REM%MIT-MC@sri-unix.UUCP (05/03/84)
From: Robert Elton Maas <REM @ MIT-MC> Date: 1 May 1984 1433 PDT From: Doug Freyburger <DOUG@JPL-VLSI.ARPA> (1) A physical place to mount various instrument (experiment)... (2) Three-axis stabilization and real-time data-feed telling the... (3) Electrical power, provided by a centralized power source... (4) Communications, including both incoming control from Earth and... A manned station would supply all of this and more, Unfortunately the manned statin won't be around for about ten years according to R.Reagan's proposal. In the meantime I'd like to see SOMETHING up there to mount long-term experiments, something that will cost only one shuttle launch instead of twenty and cost some infinitesimal fraction of the cost of a manned station, thus might get up there in a couple years from now.
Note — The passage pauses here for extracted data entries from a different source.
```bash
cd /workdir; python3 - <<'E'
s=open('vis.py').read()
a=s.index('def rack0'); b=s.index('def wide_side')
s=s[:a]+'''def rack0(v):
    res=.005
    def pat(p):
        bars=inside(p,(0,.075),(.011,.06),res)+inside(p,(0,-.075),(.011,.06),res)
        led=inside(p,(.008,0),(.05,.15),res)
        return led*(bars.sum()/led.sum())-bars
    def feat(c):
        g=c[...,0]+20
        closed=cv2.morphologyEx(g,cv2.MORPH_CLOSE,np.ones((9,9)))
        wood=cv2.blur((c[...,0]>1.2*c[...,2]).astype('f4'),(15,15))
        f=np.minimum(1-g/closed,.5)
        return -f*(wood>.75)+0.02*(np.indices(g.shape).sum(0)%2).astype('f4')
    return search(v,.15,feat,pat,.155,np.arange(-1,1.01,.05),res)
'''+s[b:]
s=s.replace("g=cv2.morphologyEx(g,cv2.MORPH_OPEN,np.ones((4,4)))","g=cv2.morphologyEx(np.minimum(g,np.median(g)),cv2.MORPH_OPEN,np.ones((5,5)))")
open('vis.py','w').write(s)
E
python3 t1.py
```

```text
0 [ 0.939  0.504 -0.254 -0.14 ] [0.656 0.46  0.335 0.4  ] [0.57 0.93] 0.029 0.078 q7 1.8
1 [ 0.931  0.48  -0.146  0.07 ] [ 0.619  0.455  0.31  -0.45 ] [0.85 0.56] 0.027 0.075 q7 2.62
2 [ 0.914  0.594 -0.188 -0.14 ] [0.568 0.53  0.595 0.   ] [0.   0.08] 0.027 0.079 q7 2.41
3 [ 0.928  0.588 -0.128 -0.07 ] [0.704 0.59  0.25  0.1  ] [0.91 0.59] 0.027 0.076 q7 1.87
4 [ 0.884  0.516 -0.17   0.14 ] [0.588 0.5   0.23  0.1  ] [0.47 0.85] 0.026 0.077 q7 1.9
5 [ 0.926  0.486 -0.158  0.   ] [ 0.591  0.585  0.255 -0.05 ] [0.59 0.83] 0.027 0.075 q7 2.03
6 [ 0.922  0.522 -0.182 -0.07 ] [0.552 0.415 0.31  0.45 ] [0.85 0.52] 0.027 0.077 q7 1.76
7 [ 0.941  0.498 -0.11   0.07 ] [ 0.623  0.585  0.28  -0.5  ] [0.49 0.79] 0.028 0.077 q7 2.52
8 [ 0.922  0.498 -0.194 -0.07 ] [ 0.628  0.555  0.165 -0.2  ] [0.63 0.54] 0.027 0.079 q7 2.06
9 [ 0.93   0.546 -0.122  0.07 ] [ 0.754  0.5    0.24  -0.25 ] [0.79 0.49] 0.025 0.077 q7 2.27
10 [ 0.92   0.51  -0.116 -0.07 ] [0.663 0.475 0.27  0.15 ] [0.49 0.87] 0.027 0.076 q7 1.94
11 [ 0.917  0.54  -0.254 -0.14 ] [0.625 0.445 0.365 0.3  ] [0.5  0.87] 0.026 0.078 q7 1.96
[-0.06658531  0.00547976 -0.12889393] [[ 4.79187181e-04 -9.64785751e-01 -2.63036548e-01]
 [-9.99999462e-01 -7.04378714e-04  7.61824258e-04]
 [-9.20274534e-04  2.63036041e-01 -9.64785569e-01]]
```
katz%uci-750a@sri-unix.UUCP (05/03/84)
From: Martin D. Katz <katz@uci-750a> As I understand, at least one version of the plans for a manned station show the station as a manned pod surrounded by a string of unmanned platforms. I think what you are asking for is a prototype platform. Maybe a corporation can be convinced to buy an empty LEO module, fit some hinged struts on it and lease out space for instruments and experiments to be mounted by the shuttle crew?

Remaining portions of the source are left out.